Cinquenta anos depois, se calhar já podemos dizer o óbvio: a esquerda tratou meio milhão de portugueses com mais desumanidade do que agora acusa a direita, toda ela, de lidar com os estrangeiros.
(Nuno Gonçalo Poças)
Chamaram-lhe “Ponte Aérea”, mas foi uma espécie de “aterragem forçada” de vidas inteiras. Há cinquenta anos terminava a maior operação de evacuação aérea da história portuguesa, com cerca de meio milhão de portugueses, caídos literalmente do céu, a chegar à capital de um império que então se extinguia.
Vieram essencialmente de Angola e Moçambique com pouco, e muitos com quase nada. Um cartão de embarque, uma pasta com documentos, caixotes com os seus bens que nunca mais viram, filhos ao colo e vidas às costas. Tinham nomes, histórias, profissões, raízes, cultura e vistas largas. Perderam quase tudo. Ganharam um nome: retornados.
Portugal, então recém-saído da ditadura e mergulhado na anarquia revolucionária de um PREC sem bússola, olhou para este meio milhão de concidadãos com desconfiança e hostilidade. Tinham sido colonos, diziam. Eram ricos, exploradores, “os do Ultramar”. Fascistas, naturalmente. Foram um dos inimigos fáceis da sede revolucionária, com a agravante de não terem sequer mecanismos para reagir.

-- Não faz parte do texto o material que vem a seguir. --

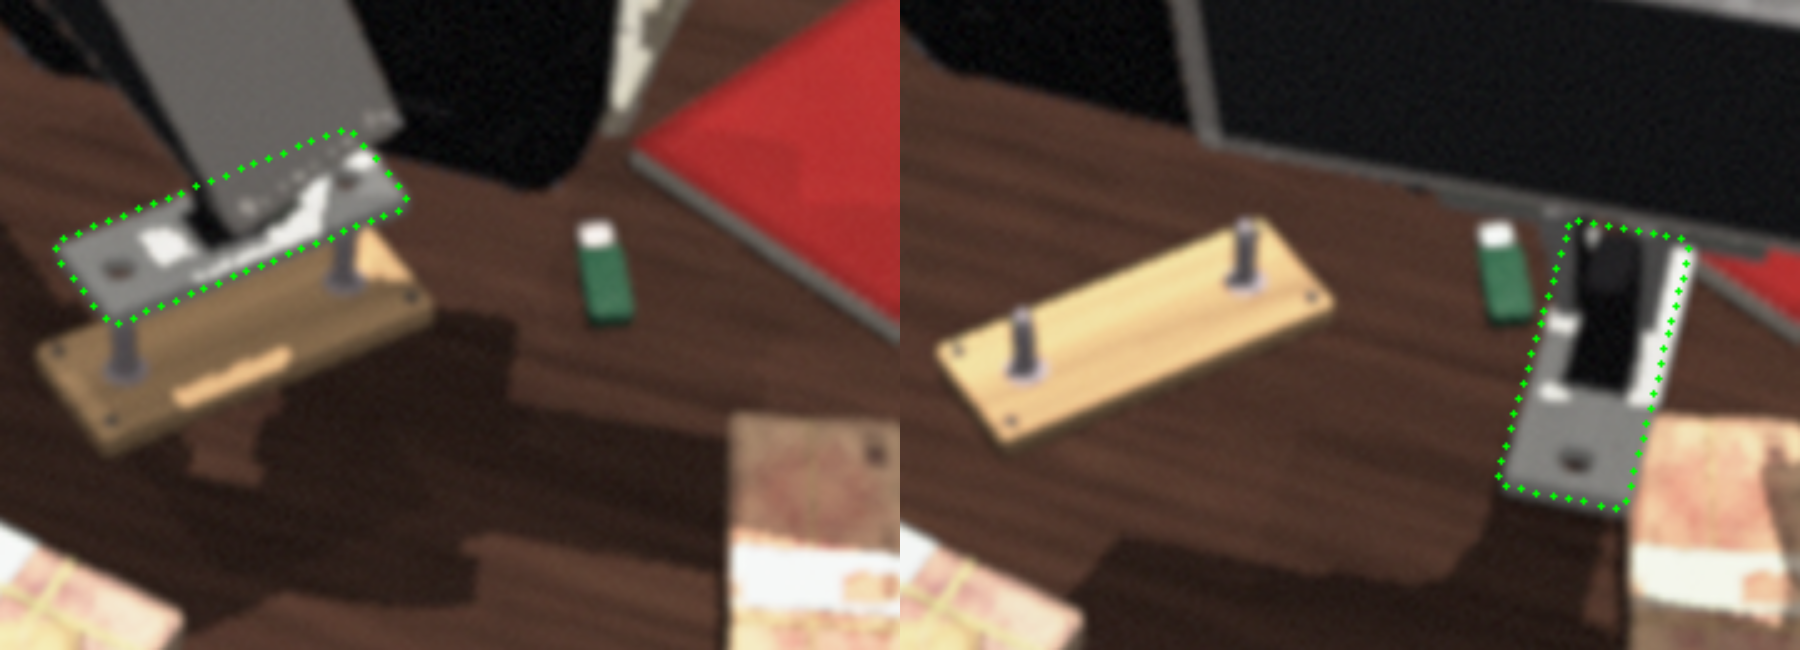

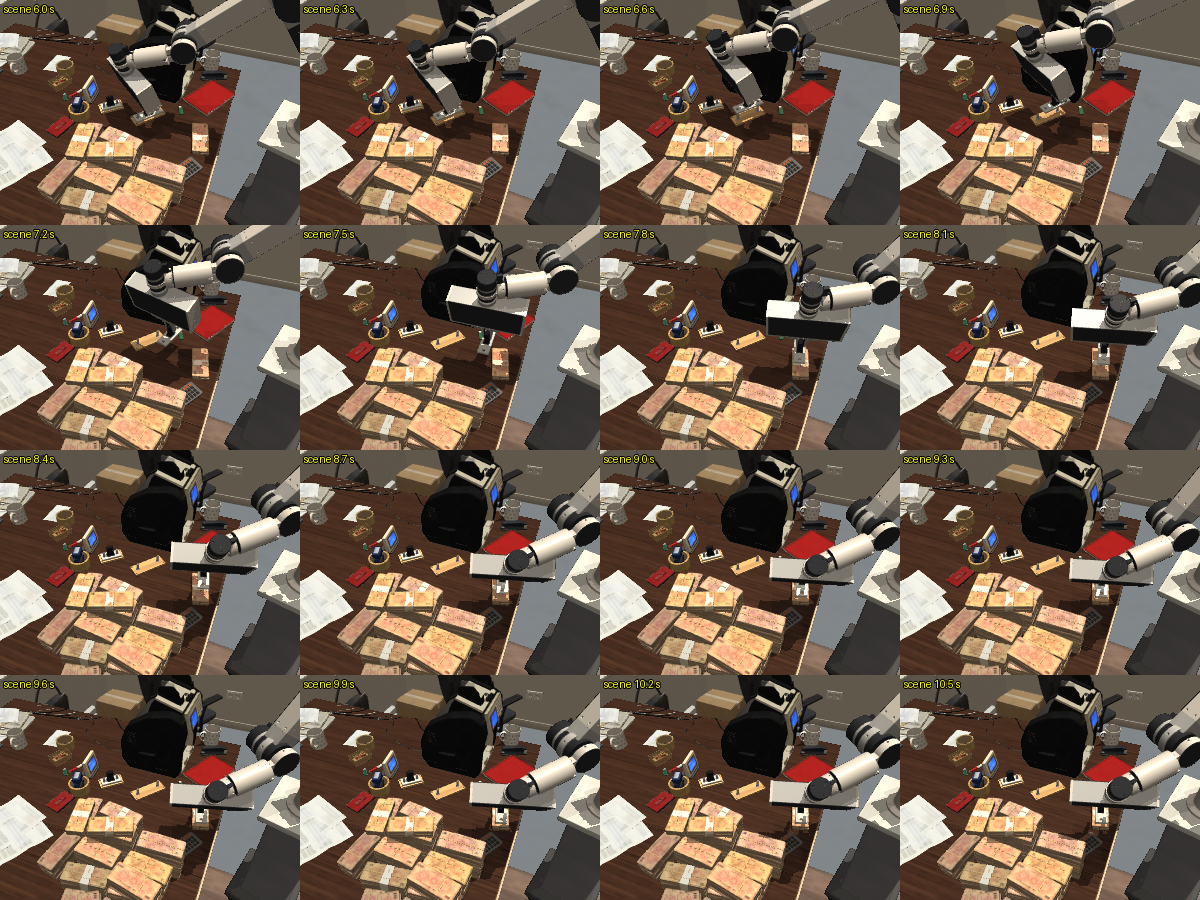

Mas o mais notável em toda a história do regresso dos nacionais a Lisboa não foi a hostilidade com que foram recebidos, mas o que os próprios fizeram com a ostracização a que foram sujeitos. Não se tornaram reféns da vitimização, deitaram mãos à obra. Os portugueses que vinham das colónias sabiam que o mundo acaba num horizonte largo, e não ao fundo do Chiado. Trouxeram hábitos, capacidade de trabalho, cultura de gestão, formas de estar, até palavras novas. Abriram cafés, empresas, oficinas, fábricas. Reconstruíram-se contra a cultura hegemónica, sempre marxista, e fizeram-no sem pedir favores; sem subsídios, sem planos estratégicos. Fizeram o que faz quem não tem alternativa, que é sempre a maior das forças motoras, num país que estava habituado a não fazer nada ou a fazer muito pouco.
Os “retornados” continuam a ser uma ferida mal contada da nossa memória colectiva. Nunca houve um esforço sério para integrar a sua história na narrativa do regime. Continuam, talvez, a ser estranhos num país de gente amorfa. Talvez porque nos expõem as fraquezas, e exibem, sem contemplações, a desumanidade do progressismo revolucionário.
Cinquenta anos depois, se calhar já podemos dizer o óbvio: a esquerda tratou meio milhão de portugueses com mais desumanidade do que agora acusa a direita, toda ela, de lidar com os estrangeiros. Em Portugal, onde toda a gente aprecia apregoar a sua bondade e gosta de se compadecer de tudo, subsiste um manto de silêncio oficial e oficioso para quem perdeu tudo e recomeçou tudo. Talvez porque não aceitaram o rótulo de vítimas, a única categoria que um país injectado de vulgata marxista aprecia.
O 50.º aniversário da Ponte Aérea devia ser um marco nacional. Não para reabrir feridas, mas para agradecer. Para dizer obrigado a quem chegou com medo e ainda assim teve coragem. Obrigado a quem foi insultado e não desistiu. Obrigado a quem transformou a sua desgraça pessoal numa força colectiva.
Num tempo em que se debate tanto a identidade, o acolhimento e os direitos, talvez seja boa ideia começar por fazer justiça a quem sempre foi da casa e nunca teve direito a entrar pela porta da frente.